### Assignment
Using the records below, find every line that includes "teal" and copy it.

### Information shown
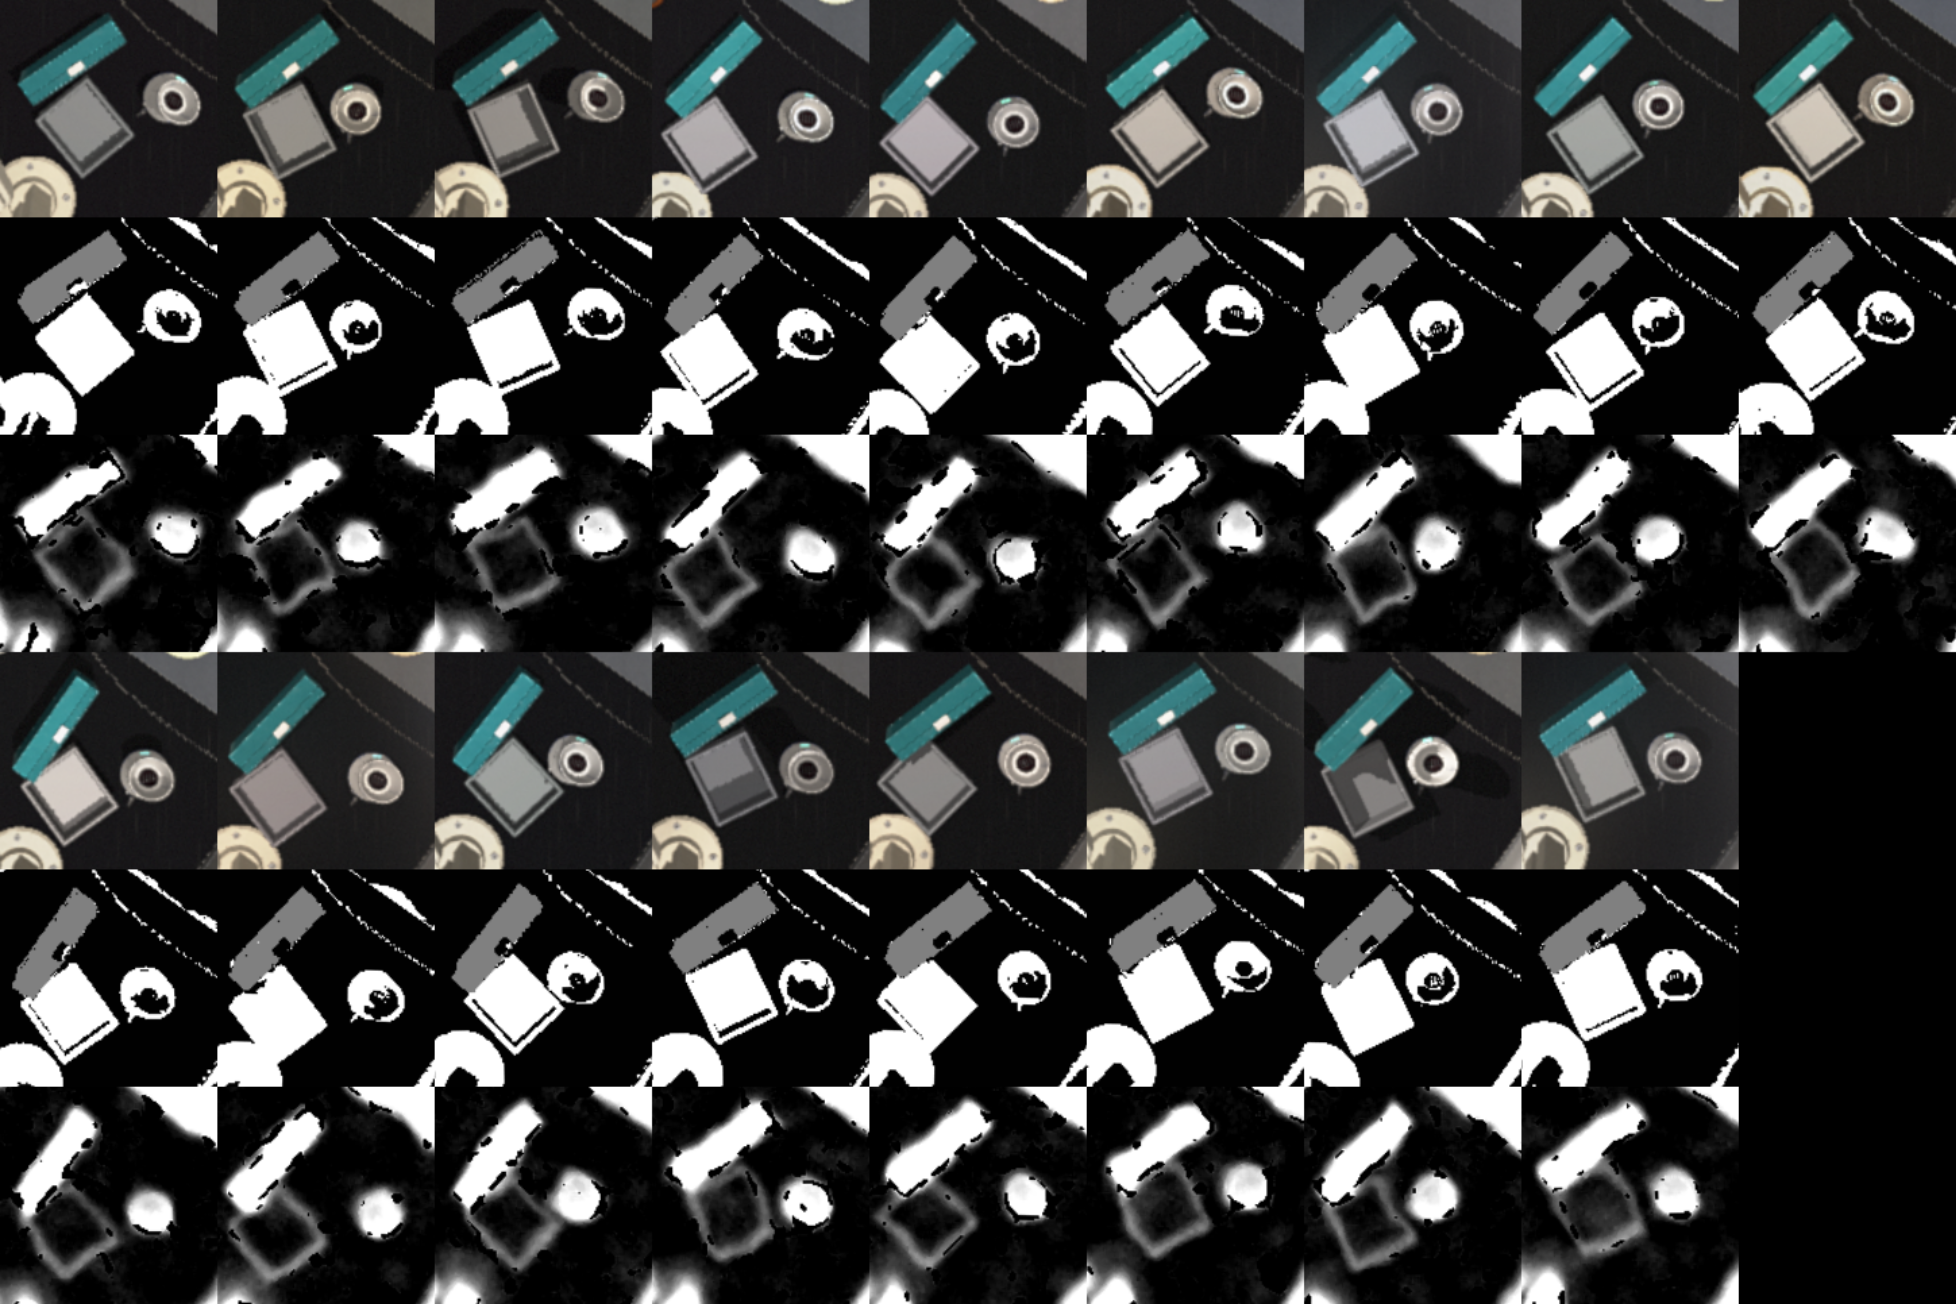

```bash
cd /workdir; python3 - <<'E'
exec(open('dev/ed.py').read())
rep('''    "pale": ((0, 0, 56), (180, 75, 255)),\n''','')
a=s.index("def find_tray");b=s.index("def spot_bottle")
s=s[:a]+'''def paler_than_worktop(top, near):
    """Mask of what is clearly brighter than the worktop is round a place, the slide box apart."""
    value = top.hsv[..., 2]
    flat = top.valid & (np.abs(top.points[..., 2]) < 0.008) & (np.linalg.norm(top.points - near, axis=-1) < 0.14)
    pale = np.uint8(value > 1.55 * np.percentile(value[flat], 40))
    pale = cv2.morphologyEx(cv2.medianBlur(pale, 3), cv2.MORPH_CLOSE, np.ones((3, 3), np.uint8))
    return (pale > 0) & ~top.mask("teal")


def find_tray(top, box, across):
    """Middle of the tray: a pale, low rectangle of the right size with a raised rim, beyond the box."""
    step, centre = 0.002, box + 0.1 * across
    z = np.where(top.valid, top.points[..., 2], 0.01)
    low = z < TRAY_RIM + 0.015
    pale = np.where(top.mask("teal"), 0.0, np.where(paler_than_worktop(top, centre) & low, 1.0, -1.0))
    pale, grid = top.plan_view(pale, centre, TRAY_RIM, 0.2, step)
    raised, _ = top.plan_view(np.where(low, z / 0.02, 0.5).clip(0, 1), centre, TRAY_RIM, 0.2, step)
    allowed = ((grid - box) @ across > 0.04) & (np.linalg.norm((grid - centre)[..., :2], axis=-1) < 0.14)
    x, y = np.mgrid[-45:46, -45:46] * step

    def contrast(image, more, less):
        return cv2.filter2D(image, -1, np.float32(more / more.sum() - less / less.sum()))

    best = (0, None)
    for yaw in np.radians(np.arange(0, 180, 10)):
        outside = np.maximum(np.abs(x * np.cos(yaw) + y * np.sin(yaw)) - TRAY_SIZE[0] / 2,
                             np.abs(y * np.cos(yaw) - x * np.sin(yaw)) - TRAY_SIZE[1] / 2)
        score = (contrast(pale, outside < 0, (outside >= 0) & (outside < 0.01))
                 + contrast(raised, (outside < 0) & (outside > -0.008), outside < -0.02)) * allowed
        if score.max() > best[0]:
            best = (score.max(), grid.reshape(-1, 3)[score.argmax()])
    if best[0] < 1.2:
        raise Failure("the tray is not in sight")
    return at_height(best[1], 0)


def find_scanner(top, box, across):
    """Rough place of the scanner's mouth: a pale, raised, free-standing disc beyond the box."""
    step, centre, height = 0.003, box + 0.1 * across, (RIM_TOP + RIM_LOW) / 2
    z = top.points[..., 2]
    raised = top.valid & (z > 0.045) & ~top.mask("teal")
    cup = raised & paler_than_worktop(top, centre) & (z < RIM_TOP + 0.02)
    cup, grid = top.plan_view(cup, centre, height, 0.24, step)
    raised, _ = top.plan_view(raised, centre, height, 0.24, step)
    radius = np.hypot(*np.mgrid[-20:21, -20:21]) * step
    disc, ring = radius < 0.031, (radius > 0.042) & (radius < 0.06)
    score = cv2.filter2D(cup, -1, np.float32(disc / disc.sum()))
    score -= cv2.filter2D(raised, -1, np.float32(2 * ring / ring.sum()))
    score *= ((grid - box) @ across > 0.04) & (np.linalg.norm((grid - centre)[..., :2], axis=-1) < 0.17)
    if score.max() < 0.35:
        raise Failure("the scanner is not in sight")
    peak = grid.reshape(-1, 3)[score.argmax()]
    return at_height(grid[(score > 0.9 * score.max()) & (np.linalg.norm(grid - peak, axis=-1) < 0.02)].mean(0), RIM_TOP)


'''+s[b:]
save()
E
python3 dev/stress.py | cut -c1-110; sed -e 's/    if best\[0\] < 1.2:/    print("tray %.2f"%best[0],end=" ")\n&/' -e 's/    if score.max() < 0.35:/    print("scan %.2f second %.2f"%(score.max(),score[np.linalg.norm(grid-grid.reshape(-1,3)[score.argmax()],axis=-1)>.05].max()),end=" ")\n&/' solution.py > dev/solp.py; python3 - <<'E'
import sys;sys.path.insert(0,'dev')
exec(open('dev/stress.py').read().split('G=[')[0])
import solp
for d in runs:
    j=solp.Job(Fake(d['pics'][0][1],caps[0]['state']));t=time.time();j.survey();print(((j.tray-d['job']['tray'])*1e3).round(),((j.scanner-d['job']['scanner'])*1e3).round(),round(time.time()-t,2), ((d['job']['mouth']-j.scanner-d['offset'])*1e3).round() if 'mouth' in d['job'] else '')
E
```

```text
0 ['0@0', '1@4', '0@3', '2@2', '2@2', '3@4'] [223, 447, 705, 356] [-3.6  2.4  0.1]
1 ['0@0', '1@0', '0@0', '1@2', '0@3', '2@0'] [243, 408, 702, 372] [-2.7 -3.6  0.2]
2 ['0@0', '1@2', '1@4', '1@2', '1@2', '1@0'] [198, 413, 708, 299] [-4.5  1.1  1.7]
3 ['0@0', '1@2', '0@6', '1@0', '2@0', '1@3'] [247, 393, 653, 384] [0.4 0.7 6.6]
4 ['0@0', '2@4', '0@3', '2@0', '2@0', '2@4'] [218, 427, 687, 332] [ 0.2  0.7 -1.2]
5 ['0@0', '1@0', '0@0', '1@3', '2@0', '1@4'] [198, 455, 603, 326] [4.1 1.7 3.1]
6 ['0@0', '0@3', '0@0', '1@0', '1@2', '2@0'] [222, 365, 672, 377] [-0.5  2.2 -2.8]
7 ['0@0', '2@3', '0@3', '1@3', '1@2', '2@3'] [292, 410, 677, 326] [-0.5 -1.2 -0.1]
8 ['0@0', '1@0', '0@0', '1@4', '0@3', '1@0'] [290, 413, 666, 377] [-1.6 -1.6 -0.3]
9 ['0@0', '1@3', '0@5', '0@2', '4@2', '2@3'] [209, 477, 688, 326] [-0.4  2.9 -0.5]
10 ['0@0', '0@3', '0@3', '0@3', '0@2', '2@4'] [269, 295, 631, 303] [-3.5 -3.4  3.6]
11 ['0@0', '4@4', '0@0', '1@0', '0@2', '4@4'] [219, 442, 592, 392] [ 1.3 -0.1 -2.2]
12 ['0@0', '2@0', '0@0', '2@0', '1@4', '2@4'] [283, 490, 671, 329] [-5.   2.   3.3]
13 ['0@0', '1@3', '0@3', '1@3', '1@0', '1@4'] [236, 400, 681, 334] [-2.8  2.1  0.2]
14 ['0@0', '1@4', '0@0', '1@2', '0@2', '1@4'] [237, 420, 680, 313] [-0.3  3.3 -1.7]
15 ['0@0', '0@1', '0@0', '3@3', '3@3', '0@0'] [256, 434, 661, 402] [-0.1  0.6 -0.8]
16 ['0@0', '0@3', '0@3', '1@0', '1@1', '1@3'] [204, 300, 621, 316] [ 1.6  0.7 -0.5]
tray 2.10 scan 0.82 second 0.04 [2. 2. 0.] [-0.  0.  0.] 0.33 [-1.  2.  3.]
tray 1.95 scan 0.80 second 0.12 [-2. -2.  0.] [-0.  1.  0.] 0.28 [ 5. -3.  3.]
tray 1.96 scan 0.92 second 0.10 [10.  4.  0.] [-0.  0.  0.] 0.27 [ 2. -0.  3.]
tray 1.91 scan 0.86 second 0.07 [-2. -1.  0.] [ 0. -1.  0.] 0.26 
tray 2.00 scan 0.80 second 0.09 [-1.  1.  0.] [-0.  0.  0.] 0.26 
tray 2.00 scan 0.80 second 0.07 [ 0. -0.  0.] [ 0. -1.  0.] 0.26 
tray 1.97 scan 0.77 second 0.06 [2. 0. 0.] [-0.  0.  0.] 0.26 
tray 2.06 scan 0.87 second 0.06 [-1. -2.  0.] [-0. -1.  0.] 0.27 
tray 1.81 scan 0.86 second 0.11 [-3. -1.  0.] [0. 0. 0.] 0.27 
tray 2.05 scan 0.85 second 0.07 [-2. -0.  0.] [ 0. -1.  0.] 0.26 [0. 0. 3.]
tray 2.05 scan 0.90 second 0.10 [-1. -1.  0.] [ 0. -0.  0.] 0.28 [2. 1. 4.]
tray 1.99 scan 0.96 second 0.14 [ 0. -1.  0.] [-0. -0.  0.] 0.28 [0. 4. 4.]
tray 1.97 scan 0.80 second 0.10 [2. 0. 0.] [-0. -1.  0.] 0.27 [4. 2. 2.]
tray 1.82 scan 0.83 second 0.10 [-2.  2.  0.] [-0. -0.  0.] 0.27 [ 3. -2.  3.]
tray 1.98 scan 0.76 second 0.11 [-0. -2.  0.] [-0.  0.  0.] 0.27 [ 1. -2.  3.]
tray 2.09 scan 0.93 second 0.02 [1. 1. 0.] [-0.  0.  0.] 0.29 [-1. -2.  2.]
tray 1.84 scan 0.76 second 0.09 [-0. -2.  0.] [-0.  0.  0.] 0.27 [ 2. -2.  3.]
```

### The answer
    return (pale > 0) & ~top.mask("teal")
    pale = np.where(top.mask("teal"), 0.0, np.where(paler_than_worktop(top, centre) & low, 1.0, -1.0))
    raised = top.valid & (z > 0.045) & ~top.mask("teal")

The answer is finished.